Often people want to know what, exactly, is that feeling of mindfulness. They want to know if they are doing it right. The answer is to just be, to find a quiet place indoors or outdoors, to quiet your mind, to take time by not thinking about time, by not thinking about anything. Let your mind and yourself just be. Following is an example of mindfulness, which is just one of many examples, from my book, Happy Tales:
“Distant foghorns’ music creates a foreboding, and yet a mysterious embracing aura, drawing me in. I want to get on with my daily routine of feeding cats and walking the dog and doing laundry, but the moment of complete silence holds me, and I surrender, staying motionless, listening, and watching. A seagull flies by with a clam; ducks fly, land, and dive. There is no sound. No calls from ducks or loon. A fishing boat, with two rods trailing off the aft, sits motionless, far out, near the misty horizon. To have this moment and choose to sit, watch, and escape life by surrendering into it is life-changing.
I choose to heed this message from nature.
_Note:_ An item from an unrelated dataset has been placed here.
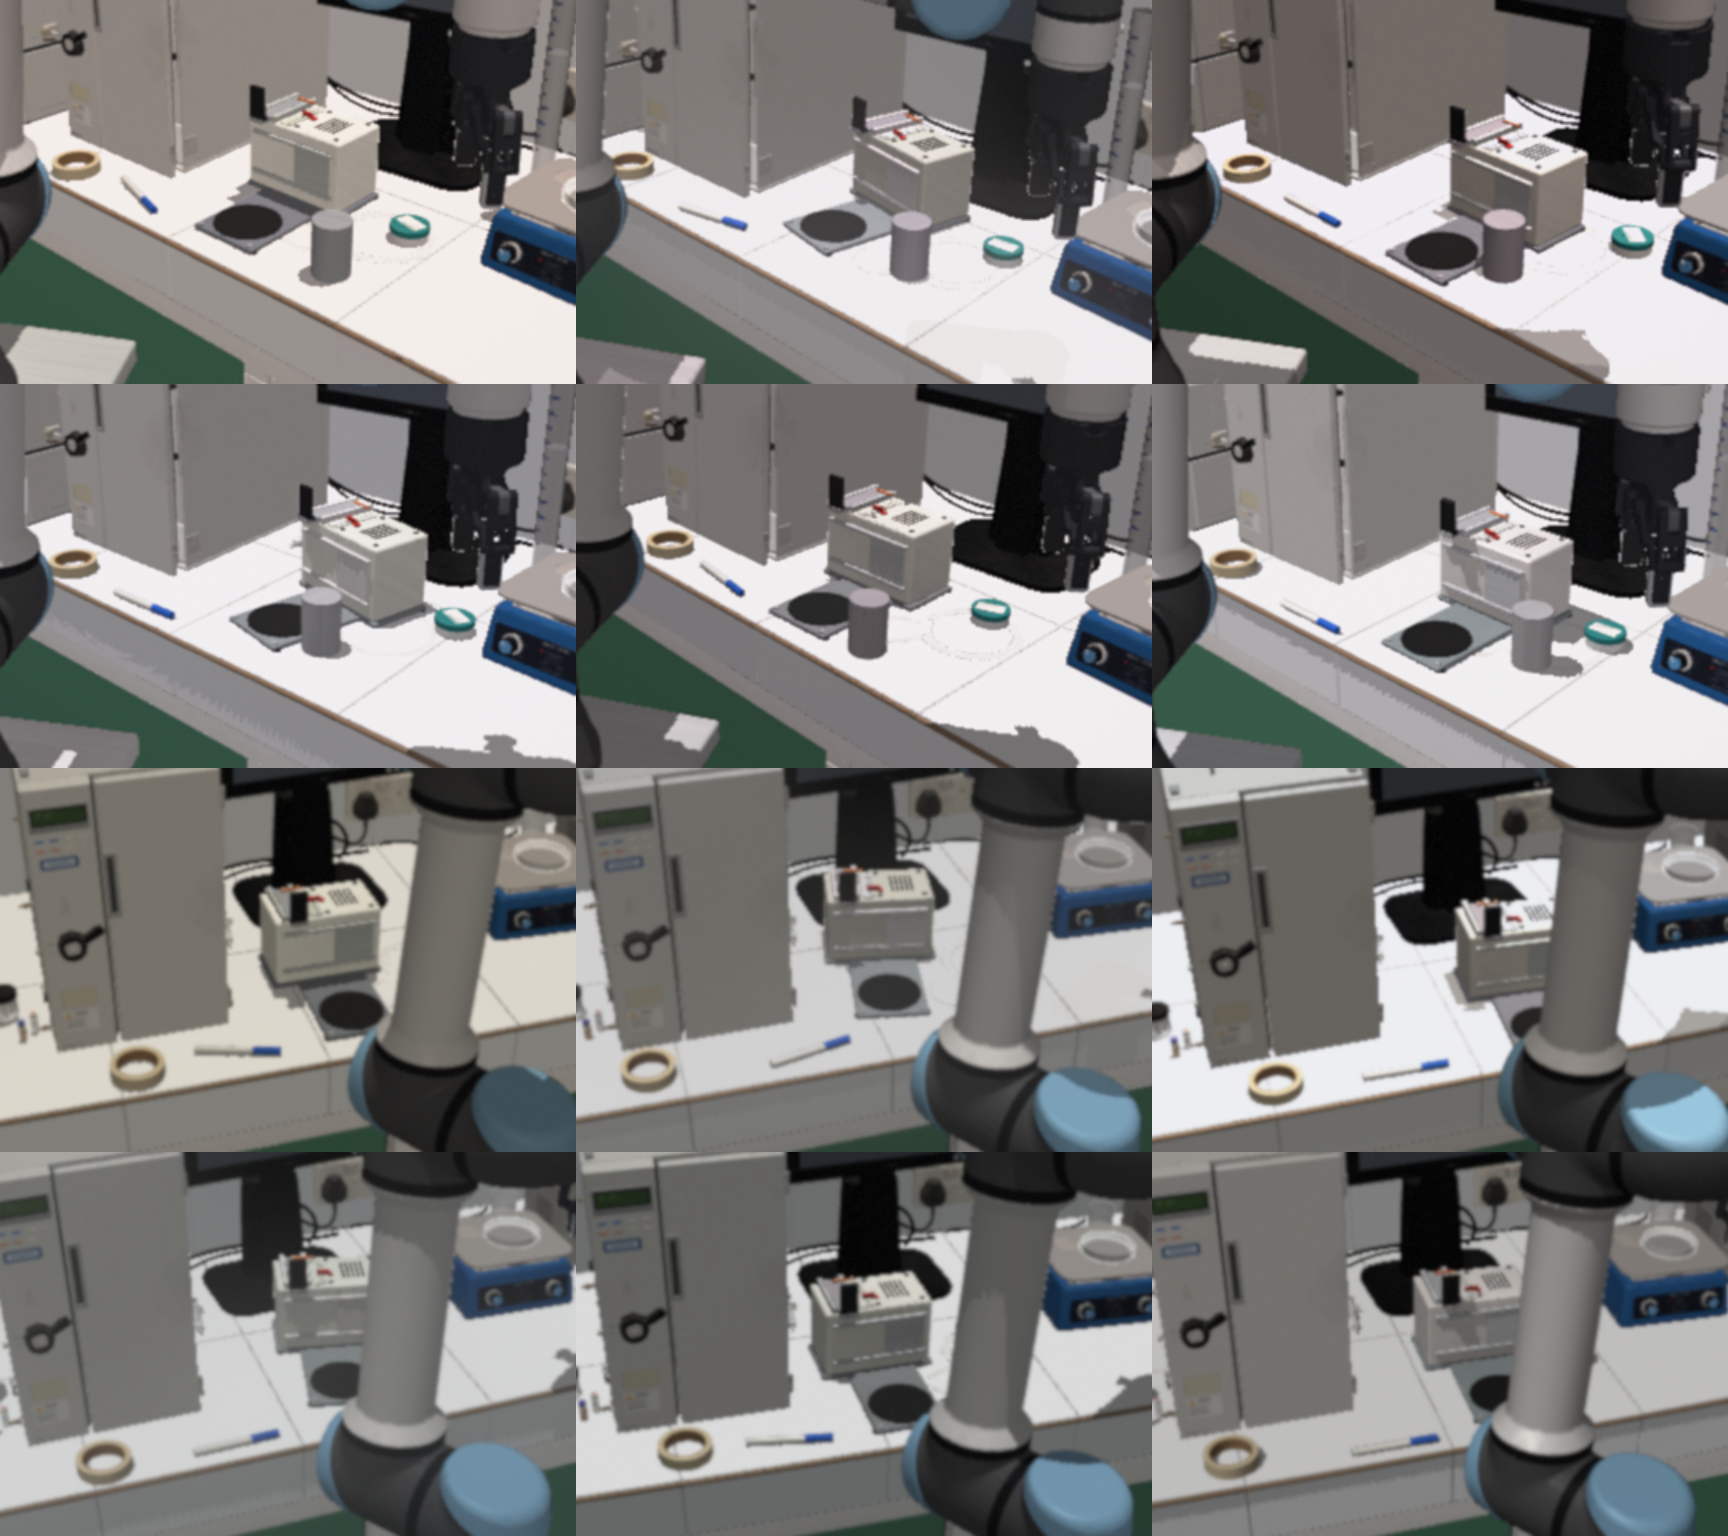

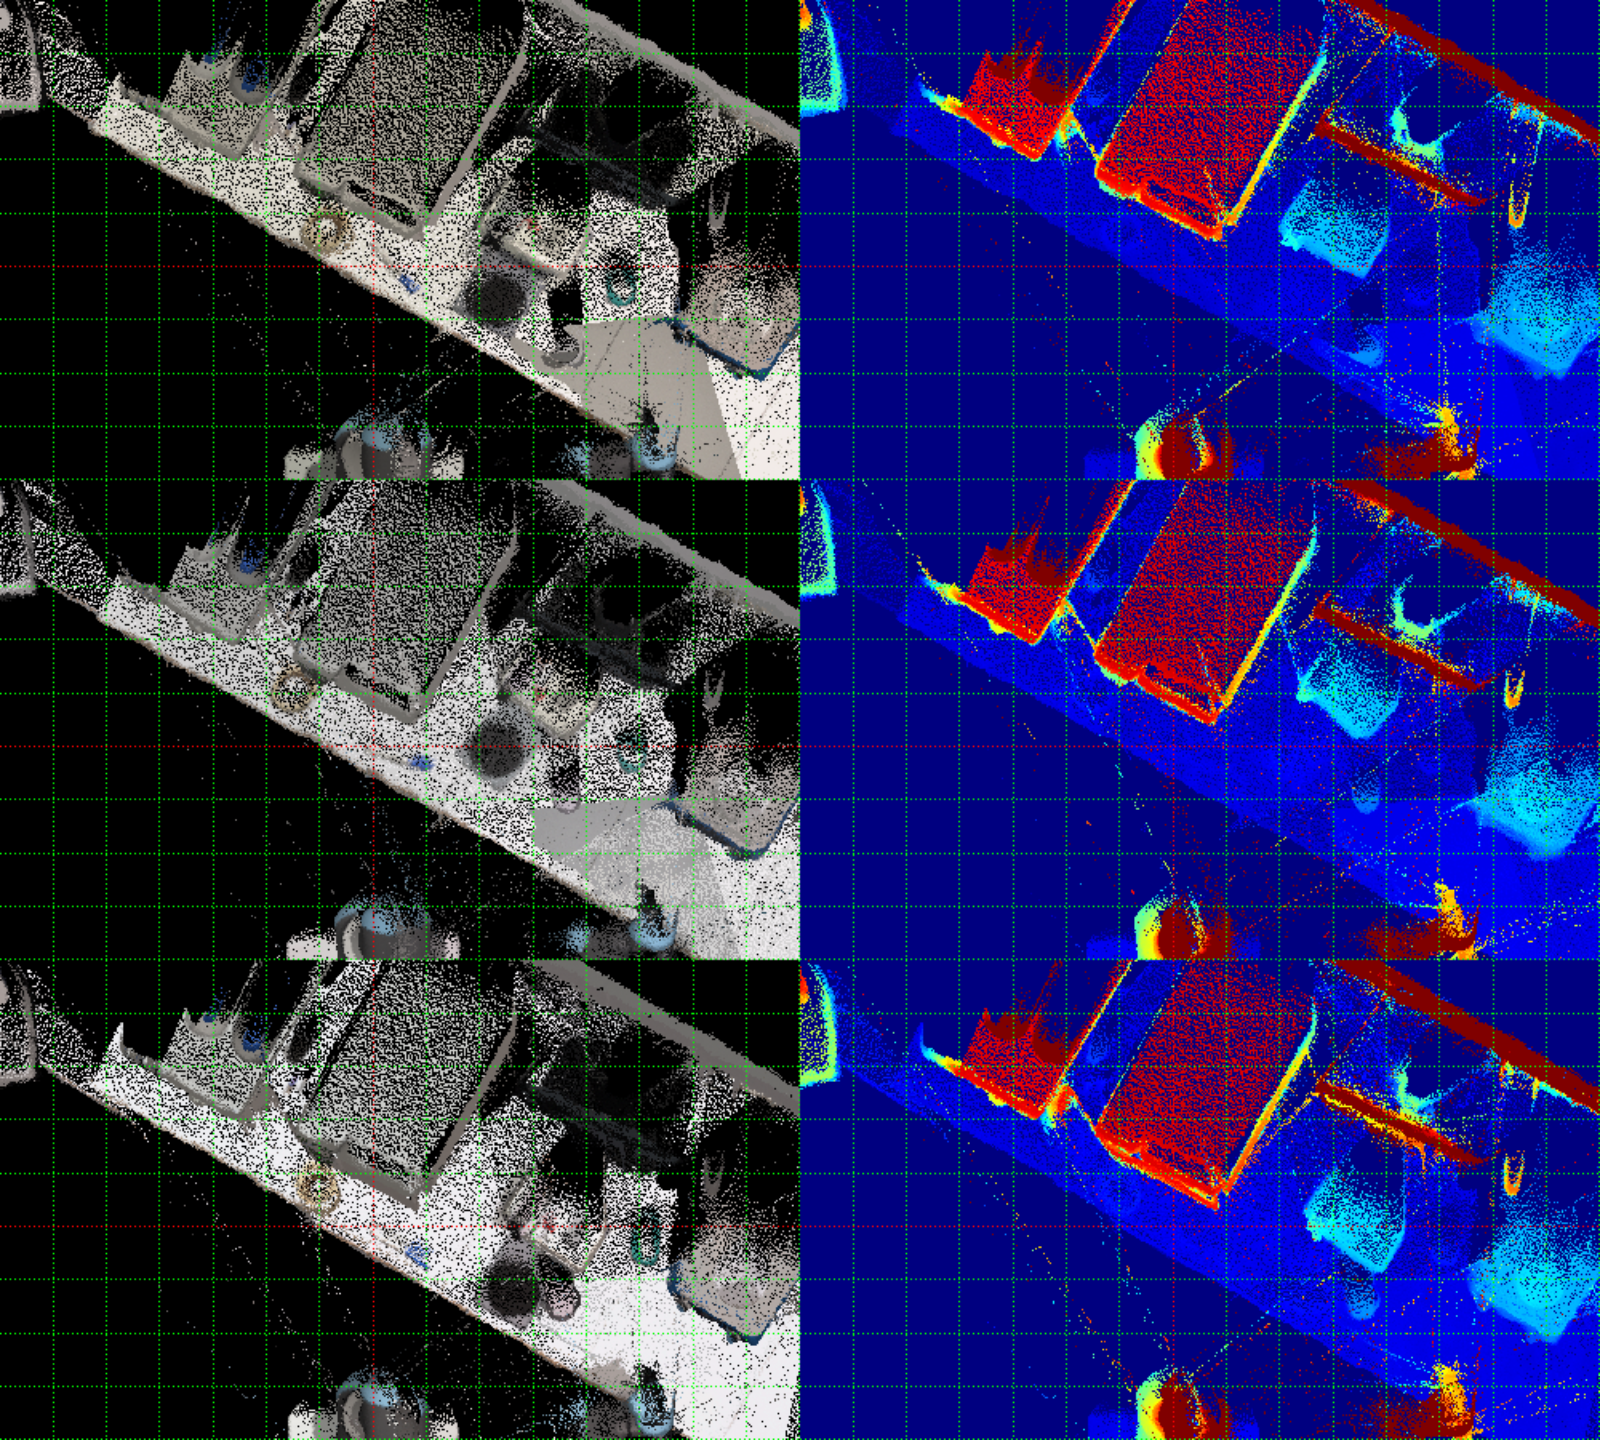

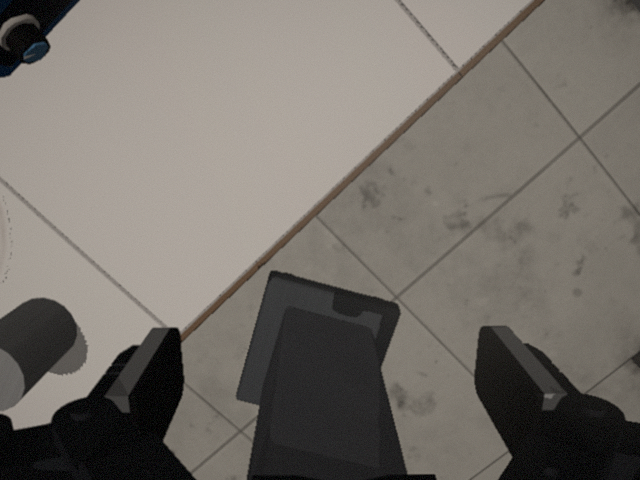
I have always known what I wanted and loved—life in and among nature—but I chose the worldly pursuits of big business. Now, today, I choose nature; I choose answering the innate call of my soul—the silence, the peace, the strength answering to the One, the inner voice. At peace, I put no pressure on myself, just renovating old secret, pocket rock gardens in my landscape project. No rush, no hurry—walk the dog, enjoy the beauty of autumn’s colors and evolution toward winter. Follow a dream of moving farther into nature—fewer cars, fewer people, a feeling of finally evolving, transcending, a conscious choice of direction toward new horizons. I found serenity once, living on a pond with a hill and woods as I painted my artist’s canvas with goldenrod and sunshine yellows—never coming close to the splendor of God’s nature, but walking in it, seeing it, feeling it.
King exhales a big sigh, and I am drawn back to an awareness of my chores and the time it will take to do them.”